VISION IN BLOOM
ARTICLE | Alana Wagner
PHOTOGRAPHER | Kelly Moore Clark
WEBSITE | www.hamaker-art-design.com
Of the services Robin Hamaker provides through Robin Hamaker Art & Design, perhaps the most valuable is vision. Whether it is an interior design project or an art consultation, Robin is able to see past what is in front of her, to envision what can be and hold onto that vision in the midst of moving parts, scattered pieces, and the sometimes overwhelming messiness of a place in progress. This has served Robin’s clients for her 13 years in interior design and consultation, and it has also served her. She is able to bring and maintain this vision in her work for others because she has practiced the same throughout her own life.
Robin was born in New Orleans, Louisiana, to a mother who was a homemaker and a father who was an orthopedic physician. She grew up with a desire to learn and a creativity that was fostered at home. Though she already knew she loved art, the influence of her father’s career led her to study molecular biology at Tulane University in New Orleans, in which she earned a Bachelor’s of Science.
Yet the vision of being an artist and her desire and need to create remained in front of Robin. “Art eventually won out,” she said of her decision to pursue a career as an artist after college. She still takes great interest in biology, sometimes getting the impulse to enroll in a class to satisfy that part of herself. “I would have the best drawings of molecules out of anyone else in the class,” she said with a laugh.
Robin’s three siblings have similar interests and pursuits to her own. Her sister Tish Miller is also a designer, and the two often collaborate, particularly if Tish needs a piece that she can ask Robin to paint for a remodel or redesign.
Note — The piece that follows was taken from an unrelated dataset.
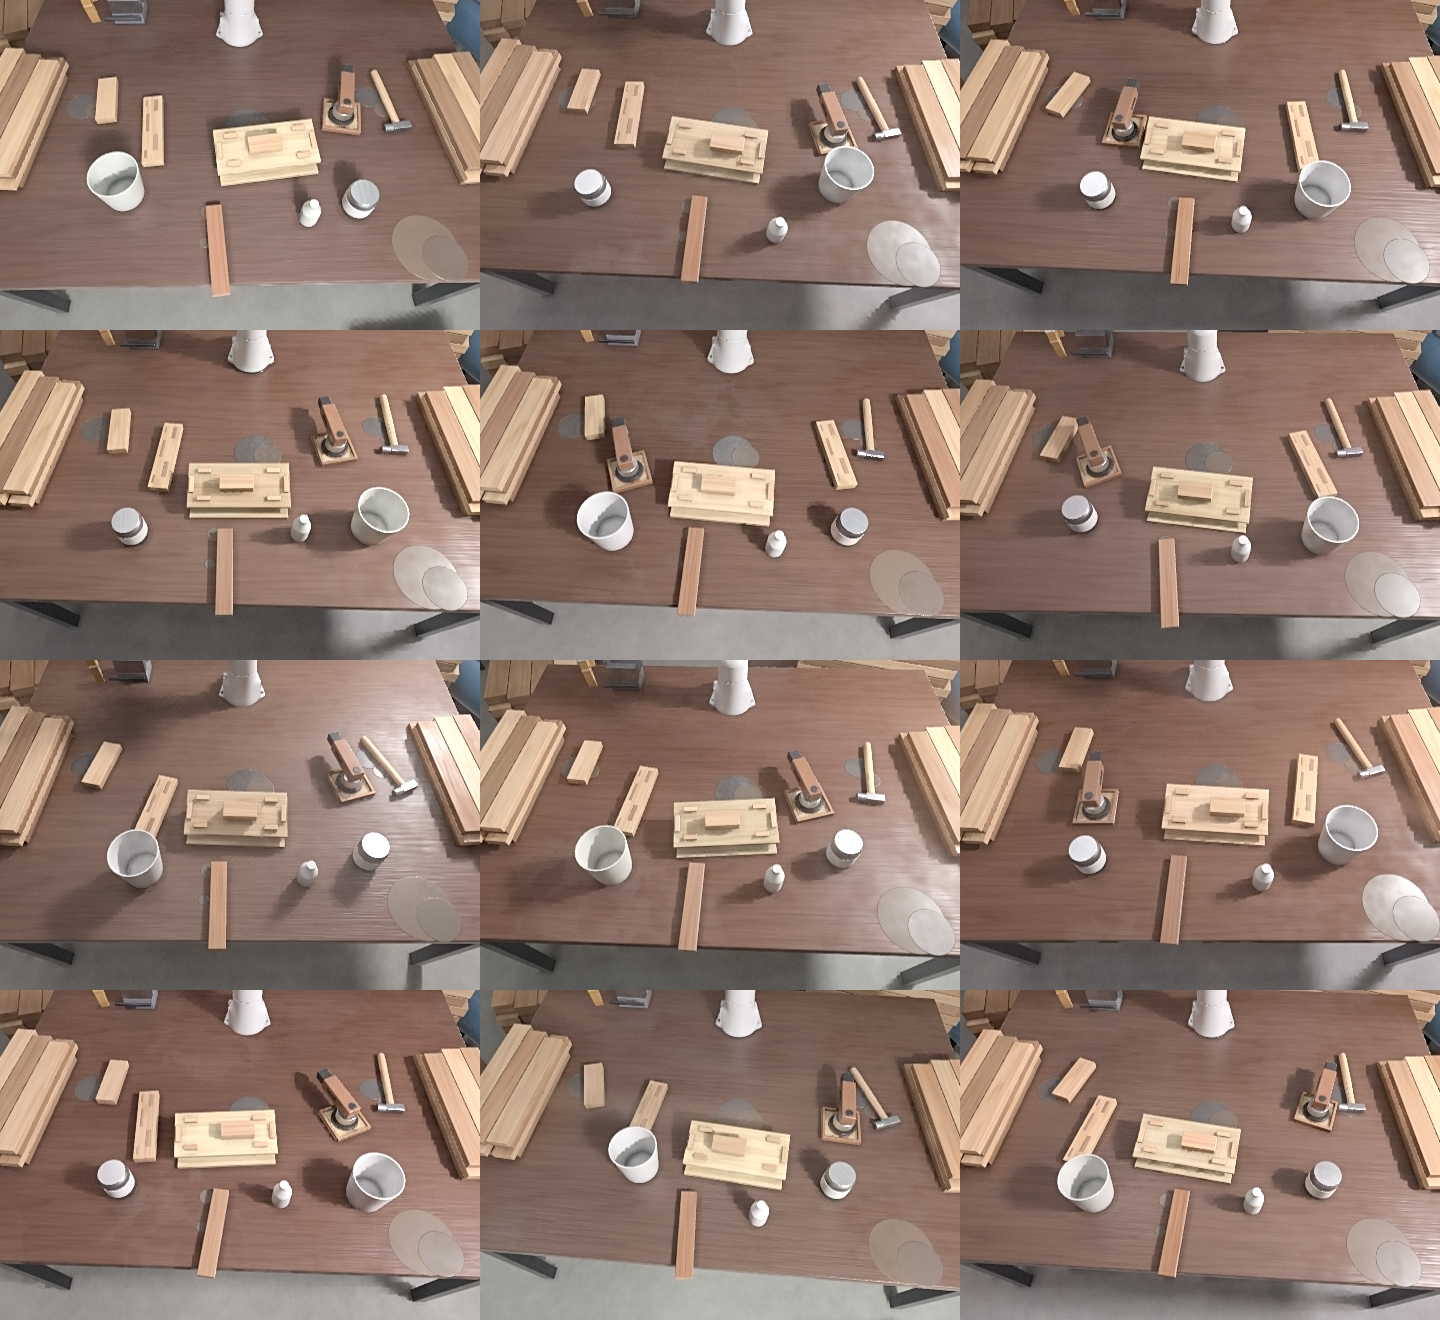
Cynthia Ryan, Robin’s youngest sister, is a jewelry designer. Robin’s brother, Mike Bailey, followed the route of the sciences as a medical representative. “But he’s also creative,” Robin said. “Everyone is creative, just in different ways.” Robin believes that everyone has a creative aspect and merely needs the place and the opportunity to give way to that creativity. Both of Robin’s sons also have distinctly artistic careers: her first son, Miles, is an urban designer and landscape architect in Oslo, Norway, and her younger son, Graham, works for Fat Possum Records in Oxford, Mississippi.
Shortly after graduating from Tulane in 1984, Robin was offered the opportunity to open her first studio in Covington, Louisiana, so she rooted herself there for a time. She was approached by a local business owner who had an empty studio previously used for photography. Robin said that it needed a lot of work to get it into decent shape for her purposes, but she couldn’t pass up the opportunity. The benefits greatly outweighed the cost. While the studio space was much more affordable for Robin than others at that time, more importantly, this allowed her to take part in an effort to revitalize the area. “I was fortunate to be a seed in planting and revitalizing downtown Covington,” she said. Thus, Robin Design Studios opened in 1985.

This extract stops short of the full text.